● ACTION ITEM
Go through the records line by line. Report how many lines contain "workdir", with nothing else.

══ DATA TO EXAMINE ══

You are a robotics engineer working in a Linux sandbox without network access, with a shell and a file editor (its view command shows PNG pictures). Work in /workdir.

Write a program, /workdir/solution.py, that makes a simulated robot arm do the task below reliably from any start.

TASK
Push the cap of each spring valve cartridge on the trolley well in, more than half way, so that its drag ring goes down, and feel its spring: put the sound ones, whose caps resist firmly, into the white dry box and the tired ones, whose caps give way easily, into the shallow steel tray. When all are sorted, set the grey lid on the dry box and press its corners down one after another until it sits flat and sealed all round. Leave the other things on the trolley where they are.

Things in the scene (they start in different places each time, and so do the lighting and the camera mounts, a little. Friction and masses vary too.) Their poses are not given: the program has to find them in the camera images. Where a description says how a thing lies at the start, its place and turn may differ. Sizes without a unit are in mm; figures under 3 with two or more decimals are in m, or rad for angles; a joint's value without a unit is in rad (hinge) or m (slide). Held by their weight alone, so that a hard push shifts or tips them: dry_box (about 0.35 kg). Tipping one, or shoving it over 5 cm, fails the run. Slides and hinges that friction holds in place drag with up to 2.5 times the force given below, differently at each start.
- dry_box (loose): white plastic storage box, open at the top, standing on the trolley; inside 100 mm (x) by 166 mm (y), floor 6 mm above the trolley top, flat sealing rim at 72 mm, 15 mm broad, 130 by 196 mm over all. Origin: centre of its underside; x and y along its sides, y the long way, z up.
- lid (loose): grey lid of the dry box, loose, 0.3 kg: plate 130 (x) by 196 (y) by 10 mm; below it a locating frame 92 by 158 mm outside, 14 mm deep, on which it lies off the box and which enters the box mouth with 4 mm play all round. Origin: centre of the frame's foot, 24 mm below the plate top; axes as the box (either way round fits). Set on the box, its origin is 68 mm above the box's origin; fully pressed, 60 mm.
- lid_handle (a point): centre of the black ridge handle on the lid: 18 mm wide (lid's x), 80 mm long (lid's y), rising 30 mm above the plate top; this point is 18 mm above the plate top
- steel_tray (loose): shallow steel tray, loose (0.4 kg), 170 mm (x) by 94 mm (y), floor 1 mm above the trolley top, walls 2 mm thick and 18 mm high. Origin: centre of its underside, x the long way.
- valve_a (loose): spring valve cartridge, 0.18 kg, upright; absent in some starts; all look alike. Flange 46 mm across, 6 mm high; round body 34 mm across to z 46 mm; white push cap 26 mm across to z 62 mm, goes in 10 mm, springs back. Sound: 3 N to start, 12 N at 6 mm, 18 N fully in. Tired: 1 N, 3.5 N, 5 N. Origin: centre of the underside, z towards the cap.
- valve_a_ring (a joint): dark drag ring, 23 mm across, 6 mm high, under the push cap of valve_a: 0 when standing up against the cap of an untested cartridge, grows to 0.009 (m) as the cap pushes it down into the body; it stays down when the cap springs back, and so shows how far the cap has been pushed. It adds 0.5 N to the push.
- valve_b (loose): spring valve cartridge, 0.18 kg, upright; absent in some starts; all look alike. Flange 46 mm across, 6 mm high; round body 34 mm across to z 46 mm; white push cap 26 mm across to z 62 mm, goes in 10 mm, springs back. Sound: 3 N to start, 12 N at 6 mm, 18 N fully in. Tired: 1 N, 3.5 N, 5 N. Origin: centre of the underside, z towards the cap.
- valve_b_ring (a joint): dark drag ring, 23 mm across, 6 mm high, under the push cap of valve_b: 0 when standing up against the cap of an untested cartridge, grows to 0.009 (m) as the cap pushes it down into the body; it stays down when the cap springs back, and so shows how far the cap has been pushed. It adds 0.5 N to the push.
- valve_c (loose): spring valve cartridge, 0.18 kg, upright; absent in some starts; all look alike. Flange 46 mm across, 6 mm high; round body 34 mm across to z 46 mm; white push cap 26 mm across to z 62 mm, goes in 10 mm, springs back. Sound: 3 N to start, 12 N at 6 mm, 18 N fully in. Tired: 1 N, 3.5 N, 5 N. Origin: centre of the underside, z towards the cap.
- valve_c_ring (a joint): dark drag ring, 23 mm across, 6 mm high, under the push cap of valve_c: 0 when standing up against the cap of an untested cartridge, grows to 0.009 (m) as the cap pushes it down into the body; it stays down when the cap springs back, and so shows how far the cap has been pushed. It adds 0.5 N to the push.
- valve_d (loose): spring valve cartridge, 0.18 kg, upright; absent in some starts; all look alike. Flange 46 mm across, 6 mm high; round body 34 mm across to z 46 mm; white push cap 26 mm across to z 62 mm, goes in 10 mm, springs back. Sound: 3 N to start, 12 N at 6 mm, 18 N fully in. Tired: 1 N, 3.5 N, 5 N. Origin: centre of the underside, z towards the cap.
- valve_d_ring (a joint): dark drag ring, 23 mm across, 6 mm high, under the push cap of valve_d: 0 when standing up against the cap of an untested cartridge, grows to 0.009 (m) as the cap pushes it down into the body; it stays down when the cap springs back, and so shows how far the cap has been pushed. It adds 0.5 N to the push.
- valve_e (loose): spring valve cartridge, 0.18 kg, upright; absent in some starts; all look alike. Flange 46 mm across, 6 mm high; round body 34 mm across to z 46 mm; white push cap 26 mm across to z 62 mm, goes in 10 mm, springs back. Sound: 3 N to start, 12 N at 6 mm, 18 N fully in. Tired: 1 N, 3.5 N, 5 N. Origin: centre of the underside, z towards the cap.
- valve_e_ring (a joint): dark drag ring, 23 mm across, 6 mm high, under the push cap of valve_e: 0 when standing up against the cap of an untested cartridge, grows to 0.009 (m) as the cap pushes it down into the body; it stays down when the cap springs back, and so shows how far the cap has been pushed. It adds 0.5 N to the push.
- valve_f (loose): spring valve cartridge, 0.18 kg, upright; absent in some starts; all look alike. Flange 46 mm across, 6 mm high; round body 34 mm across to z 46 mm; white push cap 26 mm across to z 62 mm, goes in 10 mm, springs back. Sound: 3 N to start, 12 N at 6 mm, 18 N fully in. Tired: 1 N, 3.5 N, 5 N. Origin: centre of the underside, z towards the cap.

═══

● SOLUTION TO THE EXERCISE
2